Little Black Boxes

It’s sometimes helpful to think of local and municipal government policy as little black boxes.

Frequently the policy inside is fully finished, and hidden from sight until its presentation.

Cause and effect are replaced by undisclosed bureaucratic processes and behind-the-scenes communications.

Tompkins County’s never-once-mentioned policy towards traffic control on Lansingville Road is contained within one of these bureaucratic “black boxes.”

After many months of complaints about the noise and reckless behavior of hundreds of thru-cutting dump trucks and tractor trailers to representatives, and requesting a weight limit on our road; the County Highway Department Supervisor assured our representative that there was nothing but agricultural activity.

We sent photos of a number of different dump trucks with gravel plainly visible, and there was silence for a while. Suddenly signs appeared from the County Highway Department stating a limit of “20 Tons” [a sign that is commonly reserved for bridges]; effectively short-circuiting our efforts. [The signs used to stop thru-truck traffic on other local roads have a “4 Ton” limit.]

Recently there has been an even greater upswing in large truck activity on Lansingville Road; especially from one company. Yesterday, when these trucks were followed, they were found to be traveling to and from the site of a 2-year bridge construction project on a state highway. It had been announced that heavy and large trucks would be detoured onto other state highways to avoid small roads and hamlets.

Our email of these findings got no response. Today, there were no big trucks on Lansingville Road.

Is this a coincidence?

Maybe County authorities are reaching out to the State to cut off any chance of our blocking large trucks, or they’re writing a new truck policy with an appendix; like Lansing Town Zoning did when they zoned all “sexually oriented businesses” for rural neighborhoods only.

The rural people of Tompkins County have no oversight or clear view of its policy making; and no right to vote on its policies, or even have their questions answered.

What is going on inside this “black box”?

We have an idea . . .

The Lansingville Road Incident

I have frequently blogged about what has happened after the fact; but this blog is about something that hasn’t happened yet:

Traffic control on Lansingville Road.

These blogs will update readers on the effort being made to establish traffic management on this beleaguered rural road.

What is Lansingville Road?

It’s a 20ft wide north-south strip of asphalt with narrow gravel shoulders, sandwiched in between two New York State highways less than 4 miles apart.

Then why take Lansingville Road?

There is no traffic management whatsoever. The County’s policy of ignoring the rural community, and refusing to patrol or manage traffic on this road; means that drivers can drive however they want, at whatever speed they want. Even drivers with commercial licenses feel no need to follow the laws.

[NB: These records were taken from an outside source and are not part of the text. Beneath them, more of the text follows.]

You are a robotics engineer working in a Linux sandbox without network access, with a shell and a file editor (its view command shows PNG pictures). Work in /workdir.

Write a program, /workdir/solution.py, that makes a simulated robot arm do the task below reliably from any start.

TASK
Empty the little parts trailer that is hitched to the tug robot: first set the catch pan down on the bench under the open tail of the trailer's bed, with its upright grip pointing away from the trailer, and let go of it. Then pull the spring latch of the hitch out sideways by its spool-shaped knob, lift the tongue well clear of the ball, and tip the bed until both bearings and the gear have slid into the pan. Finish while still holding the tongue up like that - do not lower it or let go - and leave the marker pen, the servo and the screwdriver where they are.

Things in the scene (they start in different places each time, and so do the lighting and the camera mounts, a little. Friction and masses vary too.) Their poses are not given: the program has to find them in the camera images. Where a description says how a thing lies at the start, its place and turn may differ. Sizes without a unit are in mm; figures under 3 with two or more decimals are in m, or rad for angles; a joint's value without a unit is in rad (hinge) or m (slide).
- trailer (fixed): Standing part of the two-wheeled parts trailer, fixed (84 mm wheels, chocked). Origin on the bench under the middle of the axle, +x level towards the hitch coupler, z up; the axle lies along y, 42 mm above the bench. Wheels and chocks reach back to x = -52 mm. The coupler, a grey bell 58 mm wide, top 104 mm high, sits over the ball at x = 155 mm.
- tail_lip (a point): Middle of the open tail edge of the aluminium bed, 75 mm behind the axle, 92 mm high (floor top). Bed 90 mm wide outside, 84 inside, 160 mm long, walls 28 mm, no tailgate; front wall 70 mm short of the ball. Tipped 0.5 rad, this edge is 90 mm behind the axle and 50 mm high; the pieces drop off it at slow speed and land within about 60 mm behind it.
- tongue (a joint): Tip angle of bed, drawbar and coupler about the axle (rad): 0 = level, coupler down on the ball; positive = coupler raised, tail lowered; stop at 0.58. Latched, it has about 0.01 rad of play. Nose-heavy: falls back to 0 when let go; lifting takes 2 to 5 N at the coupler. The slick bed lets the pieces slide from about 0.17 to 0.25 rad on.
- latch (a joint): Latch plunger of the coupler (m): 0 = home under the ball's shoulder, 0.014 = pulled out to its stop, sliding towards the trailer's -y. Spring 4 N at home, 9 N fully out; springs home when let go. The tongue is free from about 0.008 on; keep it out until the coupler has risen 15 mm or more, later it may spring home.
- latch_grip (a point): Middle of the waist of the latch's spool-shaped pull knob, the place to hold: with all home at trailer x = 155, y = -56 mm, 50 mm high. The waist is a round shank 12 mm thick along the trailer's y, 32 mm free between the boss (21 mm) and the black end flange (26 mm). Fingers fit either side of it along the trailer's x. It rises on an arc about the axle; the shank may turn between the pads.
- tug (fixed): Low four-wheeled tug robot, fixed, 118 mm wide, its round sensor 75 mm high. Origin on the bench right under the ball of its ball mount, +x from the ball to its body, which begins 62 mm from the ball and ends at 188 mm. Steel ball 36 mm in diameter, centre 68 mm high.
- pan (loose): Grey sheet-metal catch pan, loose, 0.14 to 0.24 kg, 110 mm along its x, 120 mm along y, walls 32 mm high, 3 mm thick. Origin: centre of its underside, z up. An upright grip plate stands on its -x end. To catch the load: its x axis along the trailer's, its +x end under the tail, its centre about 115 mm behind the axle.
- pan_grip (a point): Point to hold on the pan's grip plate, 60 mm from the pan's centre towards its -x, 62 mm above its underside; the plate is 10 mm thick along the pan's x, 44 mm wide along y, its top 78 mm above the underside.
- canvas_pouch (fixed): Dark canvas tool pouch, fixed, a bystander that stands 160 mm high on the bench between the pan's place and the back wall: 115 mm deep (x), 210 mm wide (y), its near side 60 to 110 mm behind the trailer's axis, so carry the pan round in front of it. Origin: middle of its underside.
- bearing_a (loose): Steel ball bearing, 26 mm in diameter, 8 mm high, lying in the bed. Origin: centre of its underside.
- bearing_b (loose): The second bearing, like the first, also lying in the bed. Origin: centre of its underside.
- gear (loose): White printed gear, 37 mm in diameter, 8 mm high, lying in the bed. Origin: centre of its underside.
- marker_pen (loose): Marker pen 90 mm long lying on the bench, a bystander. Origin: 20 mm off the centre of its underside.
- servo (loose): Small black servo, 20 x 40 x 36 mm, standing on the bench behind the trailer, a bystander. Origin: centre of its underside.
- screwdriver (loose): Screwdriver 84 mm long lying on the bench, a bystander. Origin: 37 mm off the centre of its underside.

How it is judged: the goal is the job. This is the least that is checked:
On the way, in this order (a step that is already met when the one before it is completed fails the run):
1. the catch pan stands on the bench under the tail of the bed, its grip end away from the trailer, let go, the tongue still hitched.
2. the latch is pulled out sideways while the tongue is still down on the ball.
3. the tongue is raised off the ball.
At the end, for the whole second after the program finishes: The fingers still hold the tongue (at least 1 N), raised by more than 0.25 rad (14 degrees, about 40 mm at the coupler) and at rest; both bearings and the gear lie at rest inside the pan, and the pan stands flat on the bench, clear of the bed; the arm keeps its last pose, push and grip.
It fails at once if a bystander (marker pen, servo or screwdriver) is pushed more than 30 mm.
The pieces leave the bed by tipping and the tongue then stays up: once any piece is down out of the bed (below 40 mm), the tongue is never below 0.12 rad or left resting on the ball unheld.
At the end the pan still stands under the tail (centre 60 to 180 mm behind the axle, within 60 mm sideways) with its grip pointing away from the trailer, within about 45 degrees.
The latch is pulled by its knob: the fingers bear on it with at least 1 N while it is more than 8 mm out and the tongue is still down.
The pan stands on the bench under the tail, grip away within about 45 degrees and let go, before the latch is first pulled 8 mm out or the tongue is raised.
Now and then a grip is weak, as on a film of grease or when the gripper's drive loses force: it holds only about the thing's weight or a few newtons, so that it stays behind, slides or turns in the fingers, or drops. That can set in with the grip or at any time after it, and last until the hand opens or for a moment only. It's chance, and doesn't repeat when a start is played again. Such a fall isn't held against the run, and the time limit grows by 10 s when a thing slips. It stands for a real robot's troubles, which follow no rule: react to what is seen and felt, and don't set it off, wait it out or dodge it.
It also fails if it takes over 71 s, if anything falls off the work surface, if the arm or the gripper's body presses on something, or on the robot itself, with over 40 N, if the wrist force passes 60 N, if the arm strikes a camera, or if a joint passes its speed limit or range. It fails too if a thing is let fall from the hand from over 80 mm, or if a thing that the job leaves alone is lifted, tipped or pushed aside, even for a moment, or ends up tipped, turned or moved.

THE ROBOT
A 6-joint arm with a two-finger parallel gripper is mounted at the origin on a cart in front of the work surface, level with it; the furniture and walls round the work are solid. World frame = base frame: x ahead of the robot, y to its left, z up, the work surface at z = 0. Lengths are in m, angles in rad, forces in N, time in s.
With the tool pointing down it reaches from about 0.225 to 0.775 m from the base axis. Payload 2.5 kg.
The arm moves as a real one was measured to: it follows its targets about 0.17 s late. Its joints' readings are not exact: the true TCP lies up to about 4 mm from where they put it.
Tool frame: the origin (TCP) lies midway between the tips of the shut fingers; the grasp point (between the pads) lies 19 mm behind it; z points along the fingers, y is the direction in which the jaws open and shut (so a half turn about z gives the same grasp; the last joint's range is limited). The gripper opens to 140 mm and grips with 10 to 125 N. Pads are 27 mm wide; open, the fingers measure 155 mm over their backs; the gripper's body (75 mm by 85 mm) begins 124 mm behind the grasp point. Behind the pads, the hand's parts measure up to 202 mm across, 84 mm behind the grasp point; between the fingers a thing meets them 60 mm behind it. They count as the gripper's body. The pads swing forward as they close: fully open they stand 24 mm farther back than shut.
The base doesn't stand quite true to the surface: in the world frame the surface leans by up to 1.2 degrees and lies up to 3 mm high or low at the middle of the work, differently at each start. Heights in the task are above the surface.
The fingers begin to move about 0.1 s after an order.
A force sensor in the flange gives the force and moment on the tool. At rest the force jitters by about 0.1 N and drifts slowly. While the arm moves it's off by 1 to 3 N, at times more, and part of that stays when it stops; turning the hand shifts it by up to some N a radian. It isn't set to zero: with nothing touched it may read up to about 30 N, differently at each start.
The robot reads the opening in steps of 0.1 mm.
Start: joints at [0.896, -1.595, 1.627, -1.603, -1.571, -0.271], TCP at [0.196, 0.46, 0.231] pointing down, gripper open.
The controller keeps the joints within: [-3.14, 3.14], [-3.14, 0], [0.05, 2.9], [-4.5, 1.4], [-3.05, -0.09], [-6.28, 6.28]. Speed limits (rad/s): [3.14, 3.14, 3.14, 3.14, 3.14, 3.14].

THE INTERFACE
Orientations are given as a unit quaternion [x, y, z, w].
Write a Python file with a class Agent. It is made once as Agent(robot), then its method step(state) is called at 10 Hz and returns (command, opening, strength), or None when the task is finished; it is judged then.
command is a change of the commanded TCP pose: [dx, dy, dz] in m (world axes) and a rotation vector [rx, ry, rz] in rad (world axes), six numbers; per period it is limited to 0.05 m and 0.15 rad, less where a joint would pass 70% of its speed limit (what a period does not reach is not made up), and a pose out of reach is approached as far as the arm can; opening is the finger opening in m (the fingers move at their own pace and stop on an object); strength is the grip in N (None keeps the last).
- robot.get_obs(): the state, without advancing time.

The mean speed on Lansingville Road has increased 5 mph in the last three years alone, and the 85th percentile is up to 62 mph; despite local and farm traffic traveling under 45 mph. In a 2019 speed volume check: vehicles were recorded at speeds of up to 90 mph.

Gravel trucks coming from the next county sometimes make hundreds of trips a day on Lansingville; roaring up and down the middle of the narrow roadway and further destroying its already cracking surface.

Last week I saw a Town dump truck and two cars passing a farm tractor with agricultural equipment, traveling as a single unit, across a double-yellow line into the opposite lane, and on a curve. And this is an everyday example of the reckless driving plaguing this once quiet and safe roadway.

My neighbor tells of how he used to walk the entire 1,600 foot length of his long driveway and not see one vehicle passing by on the road. Now, he has to wait for four or five cars and trucks just to have enough space to run across the road to his mailbox.

Why isn’t something being done?

The County Highway supervisor has twice stated [even in the face of photographic proof] that this truck traffic “was found to be Agriculture Trucks cutting the fields.”

An Ithaca-Tompkins County Transportation Council representative put the issue off with talk of petitions and documentation; but ended by stating that their final decisions were made of the basis of the “greater good.”

Will the County’s concern for the safety and welfare of the rural community ever rise above the convenience and profit of the Collegiate Corporations and their cronies?

No.

I will blog as events unfold.

All this morning, every 15 or 20 minutes, a cement mixer thundered by. [Probably carrying cuttings from the fields.]